In Jefferson County, which offers classroom breakfast at eight schools this year, items served include mini pancakes, mini waffles, breakfast burritos, pigs in a blanket, banana or zucchini bread, fresh fruit cut up by kitchen staff, and unsweetened apple sauce. None of the entrée items are scratch cooked.

Linda Stoll, the district’s executive director of Food and Nutrition Services, said just because food comes prepackaged, doesn’t mean it’s bad for you.

“There are different perspectives on what is healthy out there,” she said.

The next step

School food service directors, including Hafner, say parents can and should express their concerns to staff. Hafner noted that some of the problems cited by parents, including that breakfasts are placed on central tables or counters, don’t stem from food service dictates, but are simply classroom-level or school-level decisions.

As for issues directly related to the food service department, change probably won’t happen overnight.

“They may have a warehouse full of the stuff they’re serving now,” said Muller.

Bureaucratic procedures can also hinder rapid change. Stoll said she is already in the middle of the formal bid process for food purchases next year.
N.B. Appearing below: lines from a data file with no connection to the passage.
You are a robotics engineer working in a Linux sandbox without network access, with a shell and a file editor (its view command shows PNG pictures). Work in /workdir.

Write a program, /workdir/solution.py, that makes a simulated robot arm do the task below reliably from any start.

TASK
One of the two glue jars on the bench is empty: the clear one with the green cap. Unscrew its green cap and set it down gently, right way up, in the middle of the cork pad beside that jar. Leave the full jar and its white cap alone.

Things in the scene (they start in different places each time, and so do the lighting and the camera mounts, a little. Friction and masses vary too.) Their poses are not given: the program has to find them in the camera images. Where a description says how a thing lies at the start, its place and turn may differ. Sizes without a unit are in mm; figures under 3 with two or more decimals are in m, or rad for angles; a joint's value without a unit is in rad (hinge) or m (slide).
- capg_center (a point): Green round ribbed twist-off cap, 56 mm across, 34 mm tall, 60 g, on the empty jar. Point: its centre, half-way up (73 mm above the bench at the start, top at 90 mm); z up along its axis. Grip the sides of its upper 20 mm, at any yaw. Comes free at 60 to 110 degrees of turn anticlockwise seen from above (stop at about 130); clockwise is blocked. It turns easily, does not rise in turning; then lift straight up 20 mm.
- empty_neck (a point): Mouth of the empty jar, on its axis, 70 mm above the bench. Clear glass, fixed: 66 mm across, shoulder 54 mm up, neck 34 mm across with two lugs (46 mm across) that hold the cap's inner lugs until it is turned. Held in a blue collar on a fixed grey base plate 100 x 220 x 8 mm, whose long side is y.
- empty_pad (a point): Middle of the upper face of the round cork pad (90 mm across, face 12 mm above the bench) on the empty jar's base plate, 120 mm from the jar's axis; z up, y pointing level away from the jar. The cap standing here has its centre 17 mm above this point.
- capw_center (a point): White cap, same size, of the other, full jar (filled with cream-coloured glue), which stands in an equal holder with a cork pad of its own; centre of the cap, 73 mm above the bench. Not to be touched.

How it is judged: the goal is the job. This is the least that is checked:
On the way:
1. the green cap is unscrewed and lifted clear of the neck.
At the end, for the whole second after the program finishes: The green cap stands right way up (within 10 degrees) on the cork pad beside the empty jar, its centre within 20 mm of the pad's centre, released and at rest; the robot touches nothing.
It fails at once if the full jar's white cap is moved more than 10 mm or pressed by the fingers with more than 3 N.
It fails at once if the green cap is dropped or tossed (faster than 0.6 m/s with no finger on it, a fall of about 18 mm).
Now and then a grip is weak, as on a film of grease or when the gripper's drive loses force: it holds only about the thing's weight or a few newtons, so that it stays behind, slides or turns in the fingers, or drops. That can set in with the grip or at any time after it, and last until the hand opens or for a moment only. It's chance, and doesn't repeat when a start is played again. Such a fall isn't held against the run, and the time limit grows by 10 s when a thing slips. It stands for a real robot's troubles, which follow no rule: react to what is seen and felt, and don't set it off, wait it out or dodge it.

That means by this spring, she will have many of next year’s meal items set. While re-bids are possible, she said it’s a time-consuming process.

“Parents sometimes think the food service director hasn’t listened, but that’s not true,” she said. “You can’t turn the Titanic on a dime.”

Hafner and others also say it’s imperative to strike a balance between healthy foods and foods kids like.

“You can’t get so healthy, they’re not going to eat something,” said West, who has led his district through a transition to mostly scratch cooking in the last few years.

He knows from personal experience that it takes time for kids to accept homemade foods when they’re familiar with processed food at school, and perhaps at home. He said when Weld District 6 quit using dehydrated potato flakes and began mashing red potatoes with the skin on, students were not happy.

“They were like, ‘What’s in that?’” he said. “For the first year, my elementary students just kind of looked at them on the plate.”

Now they love them, he said. It may be an argument for patience and baby steps as breakfast in the classroom evolves. And for concerned parents, that may be a palatable solution.

“They need to tweak the food,” said Ramirez. “I don’t think they need…to get rid of it.”